第287回:夏川草介さん

作家の読書道 第287回:夏川草介さん

現役の医師として働きながら、2009年『神様のカルテ』で第10回小学館文庫小説賞を受賞して作家デビュー、同作が第7回本屋大賞の2位にランクイン。その後も多くの読者を獲得してきた夏川草介さん。無類の読書家でもある夏川さんが親しんできた本たちとは? 本棚に囲まれた自室にいる夏川さんに、リモートでインタビューしました。

その7「小説を書いたきっかけ」 (7/8)

  • 神様のカルテ (小学館文庫)
  • 『神様のカルテ (小学館文庫)』
    夏川 草介
    小学館
    682円(税込)
  • 商品を購入する
    Amazon
    HMV&BOOKS
  • 臨床の砦 (小学館文庫 な 13-7)
  • 『臨床の砦 (小学館文庫 な 13-7)』
    夏川 草介
    小学館
    704円(税込)
  • 商品を購入する
    Amazon
    HMV&BOOKS

――ご自身で小説を書きたいと思ったのはいつくらいなのでしょうか。

夏川:実は、私自身は小説を書いてみたいと思ったことがなかったんです。でも医者になって5年間くらい無我夢中で働いていた頃の話です。夜もずっと電話がかかってくるものですから体力が弱っていたのに加え、私自身はあまり記憶がないんですが精神的に少し病む方向にいっていたんです。そうしたら妻が「今のままでは絶対駄目になる」「患者さんのことを思って四六時中働くのはいいけれども、先に自分が潰れる」と言うんです。「なにか医療とは違うこと、医療とは関係のないことをしたほうがいい」と。といっても病院から離れることはできない生活だったので、どこででもできるという意味で「本が好きなら、自分で書いてみたら」と言ってくれたのがきっかけでした。それで書いたのが、『神様のカルテ』の第1巻です。どうせ書くなら、妻が読んで楽しいものを書こうと思い、それだけを目標に一生懸命書いたら妻が「面白かった」と言ってくれて、ちょうど締め切りが近かった小学館文庫小説賞に送ってくれた、という流れです。
小説を書いてみると、自分が悩んでいたことが言語化できるようになるということに気づきました。特に『神様のカルテ』の第1巻を書き終えた時、自分が何に悩んでいたか、何をしたかったのか、何を後悔していたのか初めて分かるという経験しました。分かると同時に、精神のバランスがとれた感覚がありました。それで、次の壁にぶつかった時も、じゃあ小説を書いてみようとなり、書いてみたらやっぱり自分が何に悩んでいたのを小説が教えてくれる。私にとっての執筆は、その繰り返しです。だから、私はプロットやあらすじは一切なしで書き始めるようにしています。書いていく中で頭の中にあるものがまとまってきて、形になって、その作品に私が教えられているところがあります。

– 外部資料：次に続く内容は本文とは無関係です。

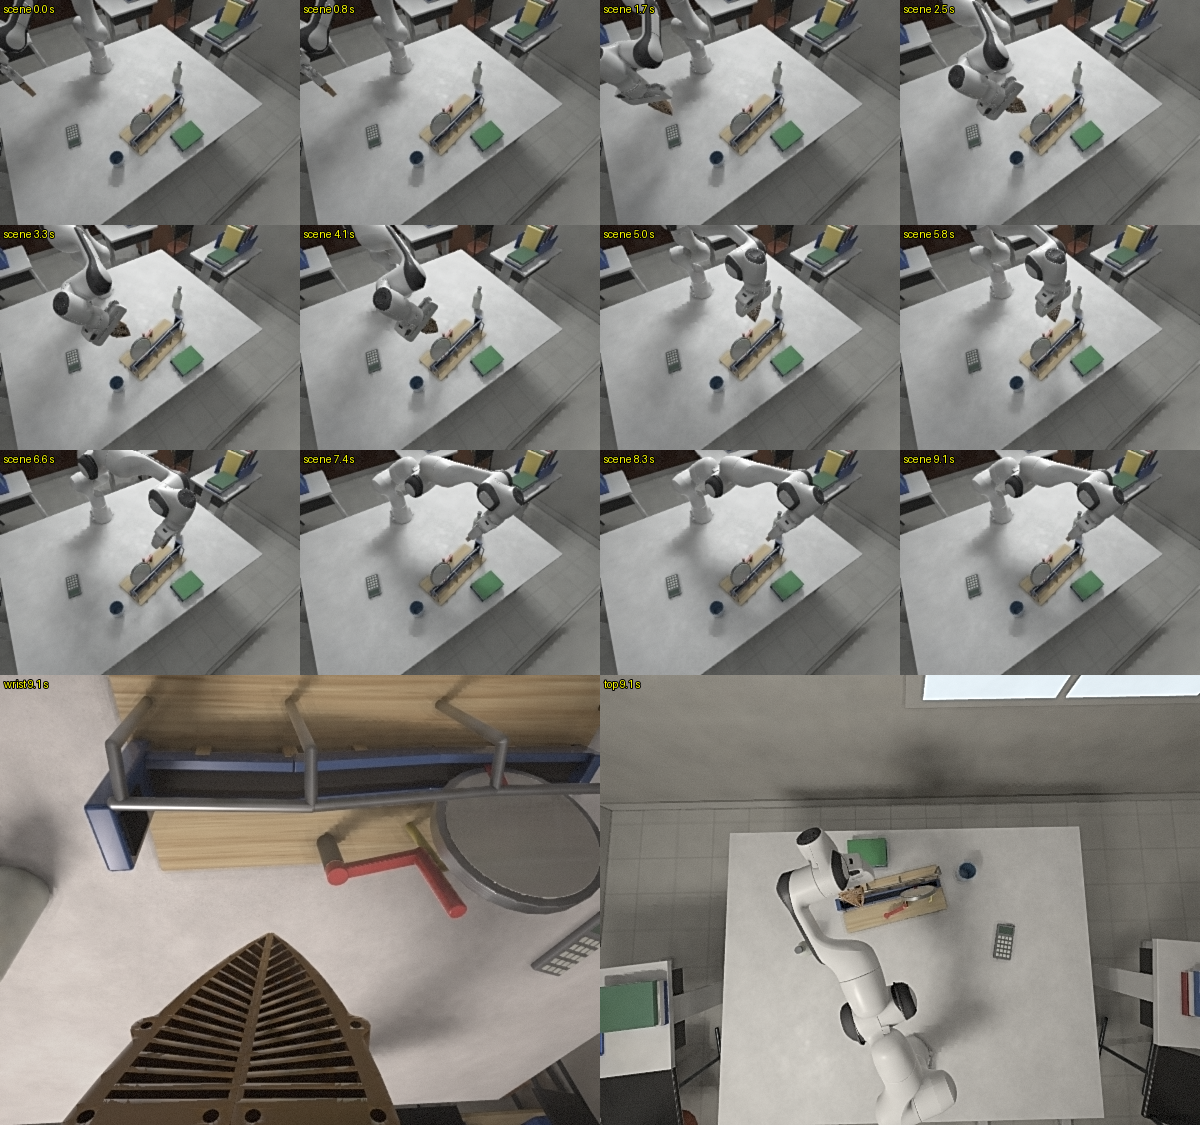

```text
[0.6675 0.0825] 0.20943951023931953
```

――もちろん実際の患者さんのことは書けないから完全にフィクションだとは思いますが、主人公に自分を投影したり、体験した感情を作品に落とし込むような感じでしょうか。

夏川:基本的に患者さんのことを書こうとは思っていませんし、主人公に自分を投影することもありません。どちらかというと、自分がこうできればよかったというような理想を書いていると思います。ただでさえ現実の医療現場は大変で、きついことも多いですから、小説の中でまで自分の話をしたいとは思いません。でも書いた後で読み返した時に、あ、この人はあの患者さんのことだったのかと気づくことがあります。たとえば第3巻を読み返すと、現実では助けられなかった患者さんが小説の中では助かっていたりするんですね。自分はあの人のことで後悔していて、こういう結果に持っていきたかったんだなと気づく。その結果に至る過程で主人公が奮闘している様子を見て、それを次の医療に生かすという感覚です。何が足りなかったのかを、小説が私に教えてくれると言ってもいいかもしれません。だから、頭の中にある考えを文字化するというよりも、文字化していくことによって考えがまとまっていくというのが、私にとっての執筆という行為だと思います。

――医療の仕事のために書くことが必要だというか。両方があって成立しているんですね。

夏川:そうです。私はコロナの経験も小説に書いていますけれど、あの時期は異様な緊張感があって、布団に入ってもまったく寝れなくて。こういう時は本を書けば少しは落ち着くかもしれないと思って取りかかったのが『臨床の砦』です。深夜に一時間ずつ書くだけでしたが、1、2週間で書き上げて、最後の一行を書いたときには現場に戻る覚悟ができていました。逃げ出したい気持ちはあるけれど、やっぱり逃げるべきじゃないと自分は思っているんだと、改めて自覚した瞬間でした。
自分の主軸は医療にあって、それを支えるために小説があります。今、少しずつ執筆業のウェイトを増やしてはいますが、それでもやっぱり医療というものが主軸にある生活でありたいと思っています。